In 1980, Goodenough refined the concept, systematically searching for alternatives to the titanium disulphide. He found that cobalt oxide could do the same job and produce as much as four volts, more than double the previous version of the battery. The, in 1985, Yoshino replaced the metallic lithium in the battery with petroleum coke layered with lithium ions, making a safer battery. In 1991, the concept was stable enough for commercialization, and Sony released the first rechargeable lithium-ion batteries.

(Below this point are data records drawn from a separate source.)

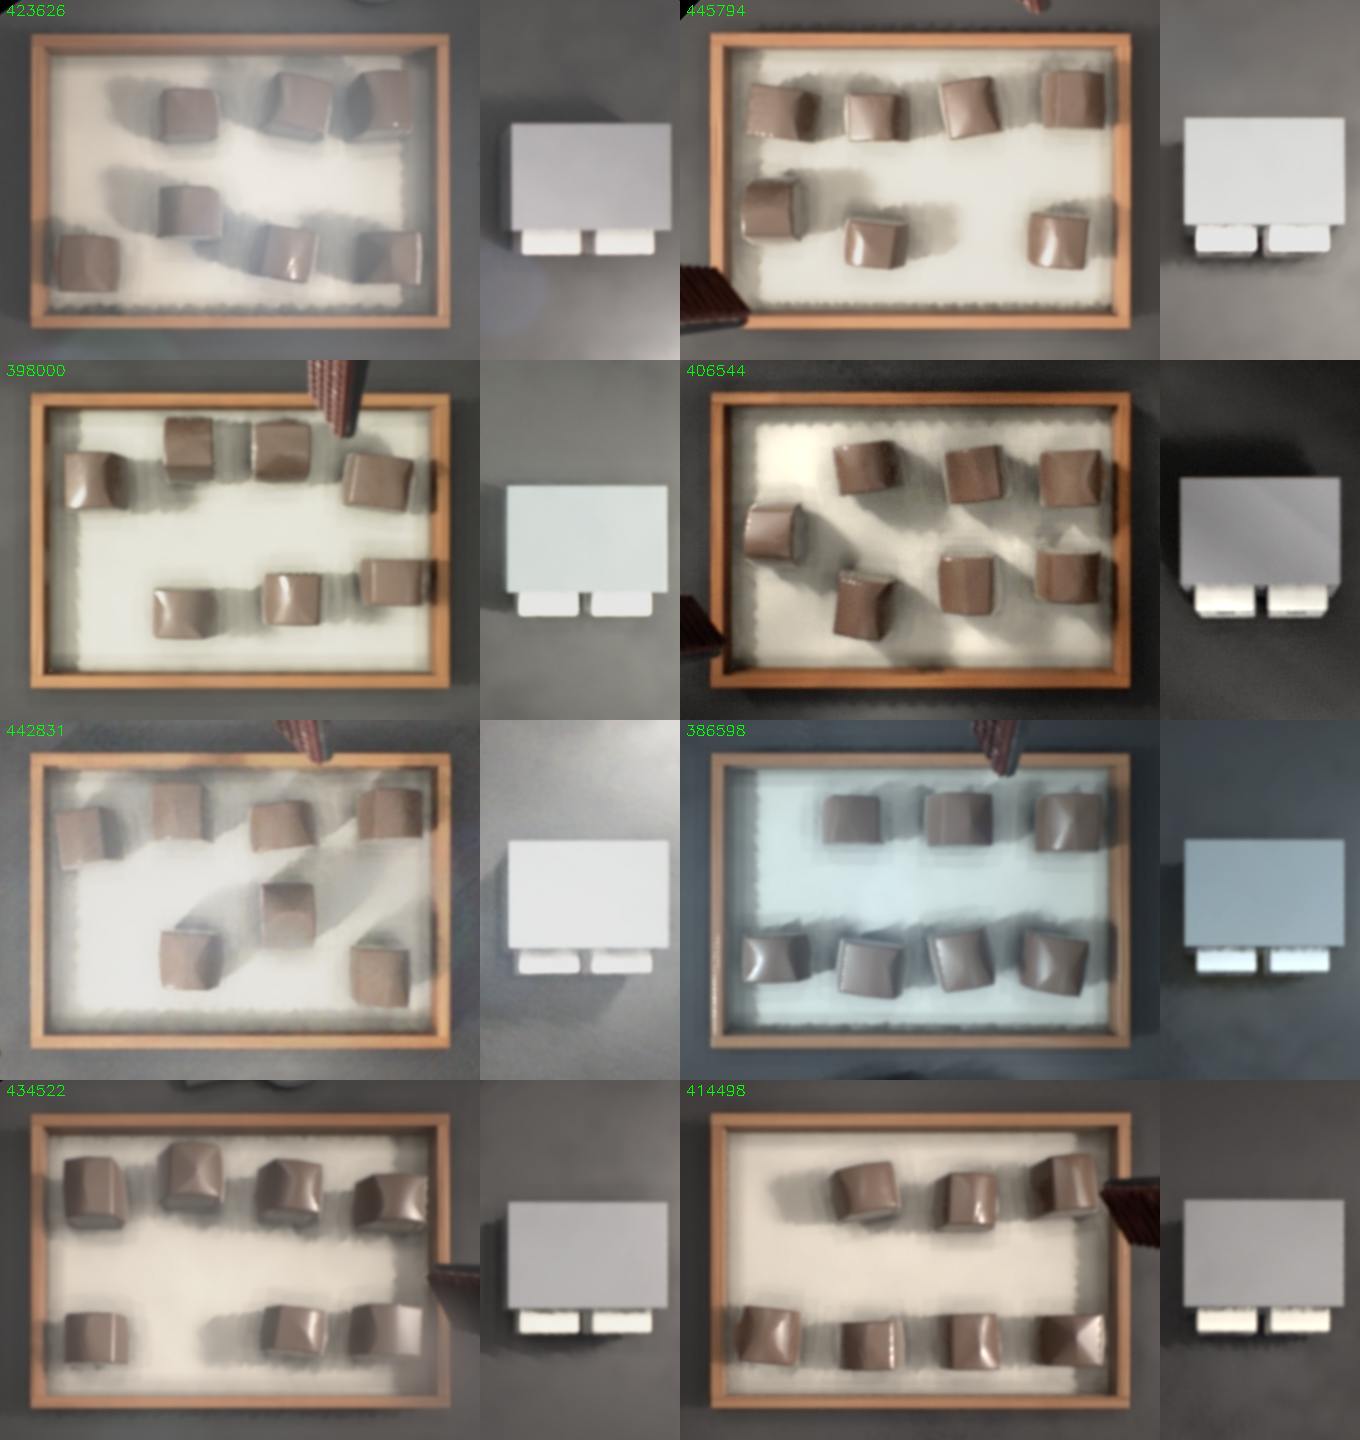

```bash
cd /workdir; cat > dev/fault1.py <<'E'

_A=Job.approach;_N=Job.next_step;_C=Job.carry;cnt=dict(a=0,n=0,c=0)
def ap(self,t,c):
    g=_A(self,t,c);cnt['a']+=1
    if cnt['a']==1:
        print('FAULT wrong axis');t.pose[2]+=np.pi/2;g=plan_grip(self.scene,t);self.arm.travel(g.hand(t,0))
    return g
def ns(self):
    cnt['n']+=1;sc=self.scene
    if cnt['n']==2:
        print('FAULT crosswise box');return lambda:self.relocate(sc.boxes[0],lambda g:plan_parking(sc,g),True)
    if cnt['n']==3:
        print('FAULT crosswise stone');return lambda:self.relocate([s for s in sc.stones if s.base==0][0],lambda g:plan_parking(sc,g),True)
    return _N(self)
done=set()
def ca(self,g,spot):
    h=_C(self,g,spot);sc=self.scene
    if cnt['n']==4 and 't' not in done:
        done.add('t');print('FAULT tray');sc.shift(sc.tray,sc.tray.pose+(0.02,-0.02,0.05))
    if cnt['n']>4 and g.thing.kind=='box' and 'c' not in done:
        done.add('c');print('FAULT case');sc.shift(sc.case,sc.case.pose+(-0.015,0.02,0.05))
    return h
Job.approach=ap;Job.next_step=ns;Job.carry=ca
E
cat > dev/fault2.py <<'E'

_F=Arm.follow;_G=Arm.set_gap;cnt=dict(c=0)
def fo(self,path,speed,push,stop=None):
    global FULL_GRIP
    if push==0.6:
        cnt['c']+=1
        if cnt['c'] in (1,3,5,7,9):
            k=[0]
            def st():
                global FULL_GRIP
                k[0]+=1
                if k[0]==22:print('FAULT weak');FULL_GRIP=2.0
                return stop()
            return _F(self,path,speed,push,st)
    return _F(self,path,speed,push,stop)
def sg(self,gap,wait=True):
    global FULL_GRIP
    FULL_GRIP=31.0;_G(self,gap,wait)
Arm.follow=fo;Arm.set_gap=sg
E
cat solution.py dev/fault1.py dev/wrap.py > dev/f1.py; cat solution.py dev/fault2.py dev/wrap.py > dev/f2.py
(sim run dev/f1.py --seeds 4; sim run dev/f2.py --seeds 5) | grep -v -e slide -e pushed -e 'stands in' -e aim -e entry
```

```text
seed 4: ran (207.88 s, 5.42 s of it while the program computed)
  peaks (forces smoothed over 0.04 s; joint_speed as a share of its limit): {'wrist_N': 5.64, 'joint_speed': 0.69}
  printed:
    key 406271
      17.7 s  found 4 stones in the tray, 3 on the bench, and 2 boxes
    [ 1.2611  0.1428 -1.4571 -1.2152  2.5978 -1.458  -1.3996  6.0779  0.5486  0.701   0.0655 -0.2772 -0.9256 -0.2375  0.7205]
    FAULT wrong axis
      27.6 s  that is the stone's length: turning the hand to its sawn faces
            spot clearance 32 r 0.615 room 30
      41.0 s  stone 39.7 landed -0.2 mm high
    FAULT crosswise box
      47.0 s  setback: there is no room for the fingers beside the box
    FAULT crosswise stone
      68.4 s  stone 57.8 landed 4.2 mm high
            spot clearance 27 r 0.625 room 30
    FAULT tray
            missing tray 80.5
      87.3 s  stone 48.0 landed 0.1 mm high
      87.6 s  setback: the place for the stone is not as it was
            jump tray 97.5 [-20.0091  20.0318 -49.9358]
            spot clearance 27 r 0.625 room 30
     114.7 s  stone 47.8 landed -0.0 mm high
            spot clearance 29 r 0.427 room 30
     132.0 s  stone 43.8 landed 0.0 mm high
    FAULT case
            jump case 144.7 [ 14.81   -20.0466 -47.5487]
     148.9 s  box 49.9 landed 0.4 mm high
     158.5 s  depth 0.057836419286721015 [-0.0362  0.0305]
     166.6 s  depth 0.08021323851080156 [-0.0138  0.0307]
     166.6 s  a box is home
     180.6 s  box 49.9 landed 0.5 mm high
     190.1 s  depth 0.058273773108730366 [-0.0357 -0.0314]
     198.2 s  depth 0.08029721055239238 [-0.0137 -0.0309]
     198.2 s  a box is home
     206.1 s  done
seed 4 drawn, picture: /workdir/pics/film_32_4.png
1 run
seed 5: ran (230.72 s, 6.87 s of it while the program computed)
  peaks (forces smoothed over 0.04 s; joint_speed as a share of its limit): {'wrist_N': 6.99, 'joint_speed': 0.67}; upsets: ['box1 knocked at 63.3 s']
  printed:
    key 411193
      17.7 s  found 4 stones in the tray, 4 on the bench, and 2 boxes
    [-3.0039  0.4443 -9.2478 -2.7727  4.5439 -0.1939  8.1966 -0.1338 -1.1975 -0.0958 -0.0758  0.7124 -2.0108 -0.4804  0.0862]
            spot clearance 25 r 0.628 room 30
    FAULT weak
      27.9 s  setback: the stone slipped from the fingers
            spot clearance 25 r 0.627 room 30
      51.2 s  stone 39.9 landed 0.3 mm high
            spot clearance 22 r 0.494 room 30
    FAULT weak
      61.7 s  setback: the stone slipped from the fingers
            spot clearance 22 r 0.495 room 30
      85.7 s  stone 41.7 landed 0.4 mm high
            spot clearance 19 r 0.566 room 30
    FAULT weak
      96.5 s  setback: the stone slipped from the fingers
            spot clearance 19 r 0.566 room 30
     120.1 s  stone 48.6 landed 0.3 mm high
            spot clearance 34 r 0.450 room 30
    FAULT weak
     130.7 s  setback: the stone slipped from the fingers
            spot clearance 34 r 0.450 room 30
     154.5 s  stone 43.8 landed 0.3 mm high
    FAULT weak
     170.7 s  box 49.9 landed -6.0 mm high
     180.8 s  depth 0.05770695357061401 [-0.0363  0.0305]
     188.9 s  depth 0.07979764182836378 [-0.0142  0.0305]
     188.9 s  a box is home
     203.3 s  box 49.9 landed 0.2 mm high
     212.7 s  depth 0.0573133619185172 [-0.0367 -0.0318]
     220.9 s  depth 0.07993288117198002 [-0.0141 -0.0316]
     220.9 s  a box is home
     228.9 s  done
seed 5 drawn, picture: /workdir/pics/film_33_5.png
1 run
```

Since then, they have become even more efficient. That’s not something the battery's developers ever really anticipated. “At the time we developed the battery, it was just something to do,” Goodenough—who at 97, is the oldest laureate to ever receive a Nobel Prize—tells Nicola Davis and Hannah Devlin at The Guardian. “I didn’t know what electrical engineers would do with the battery. I really didn’t anticipate cellphones, camcorders and everything else.”

The technology is continuing to power the future and will be critical to even out the flow of power in the renewable energy grid, which only produces power when the sun is shining or the wind is blowing. “What’s exciting about lithium-ion technology is it has the power to unlock the sun 24-7 to really help renewable energy power our future in a way that we haven’t been able to capture until now,” Bernadette Del Chiaro, executive director of the industry group California Solar and Storage Association, tells the Times.

While the batteries will continue to improve and drive society in the near future, there are some problems with the technology. The need for lithium is spiking, and will continue to do so as more battery-poerwed cars and storage units hit the market. Lithium mining in places like Tibet and dry regions of South America is a dirty business, requiring millions of gallons of water, reports Amit Katwala at Wired. Poorly run mines can also contaminate local water supplies. Cobalt is also in short supply, and mining of that metal in places like the Congo Basin is driving environmental destruction, child labor, and pollution.

Recycling the batteries and removing these increasingly precious metals is also costly and sometimes dangerous.

Goodenough, for one, is looking beyond lithium-ion, and in 2017 unveiled a new type of battery three times as powerful as lithium-ion that charges faster and lasts longer. Most importantly, it’s noncombustible and is works in a solid state, meaning it has no liquid elements like lithium-ion batteries. It can also use multiple alkali-metals including lithium but also sodium or potassium, which are much cheaper and easier to produce.

Even if new batteries do supersede lithium-ion, there’s no doubt that its impact on the modern world is incalculable and affects the lives of billions of people every day. The prize will be awarded on December 10, the anniversary of Alfred Nobel’s death.